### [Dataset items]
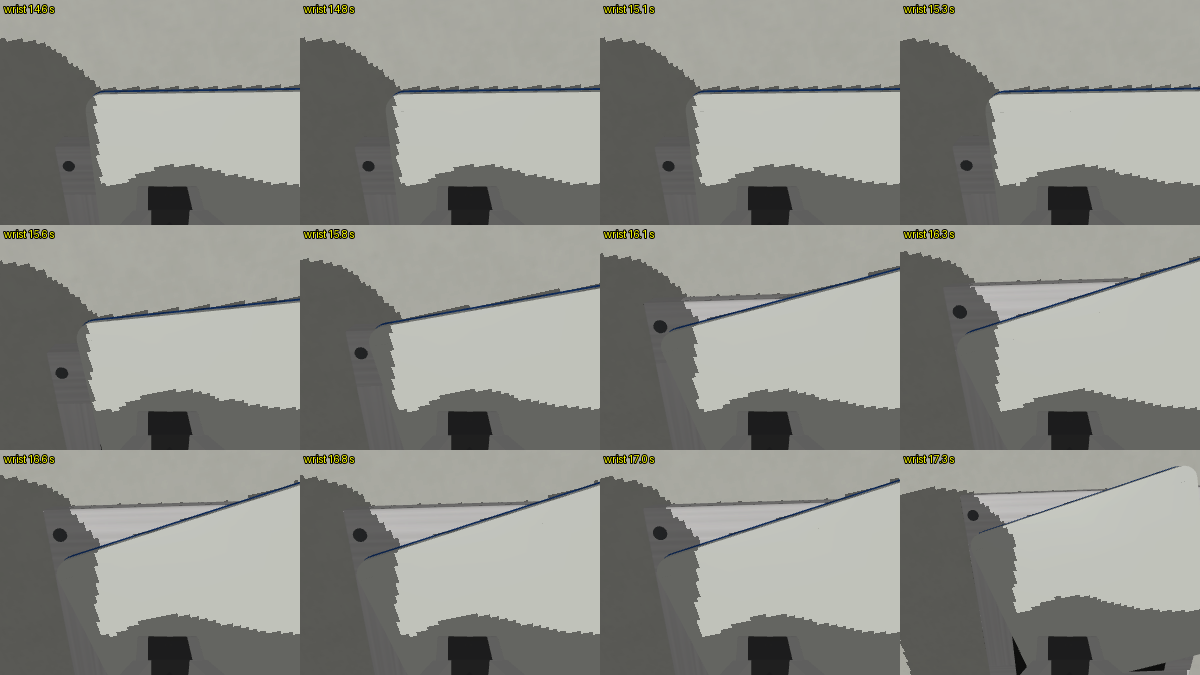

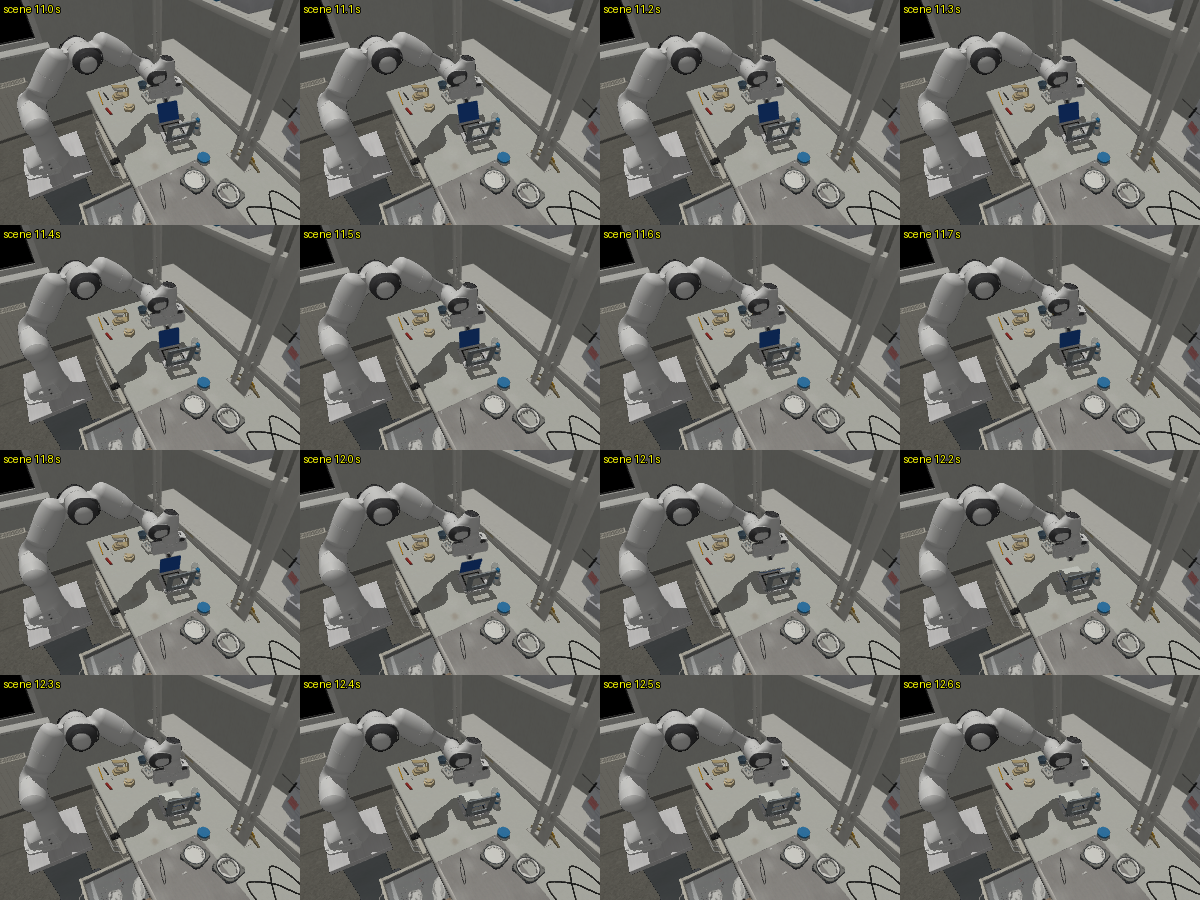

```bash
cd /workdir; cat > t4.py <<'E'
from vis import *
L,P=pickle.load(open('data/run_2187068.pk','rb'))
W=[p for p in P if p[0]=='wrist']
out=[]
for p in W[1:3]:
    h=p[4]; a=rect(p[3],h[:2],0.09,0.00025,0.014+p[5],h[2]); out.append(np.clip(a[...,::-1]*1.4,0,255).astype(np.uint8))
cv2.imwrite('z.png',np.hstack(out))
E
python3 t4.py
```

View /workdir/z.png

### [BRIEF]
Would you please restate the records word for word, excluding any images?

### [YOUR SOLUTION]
```bash
cd /workdir; cat > t4.py <<'E'
from vis import *
L,P=pickle.load(open('data/run_2187068.pk','rb'))
W=[p for p in P if p[0]=='wrist']
out=[]
for p in W[1:3]:
    h=p[4]; a=rect(p[3],h[:2],0.09,0.00025,0.014+p[5],h[2]); out.append(np.clip(a[...,::-1]*1.4,0,255).astype(np.uint8))
cv2.imwrite('z.png',np.hstack(out))
E
python3 t4.py
```

View /workdir/z.png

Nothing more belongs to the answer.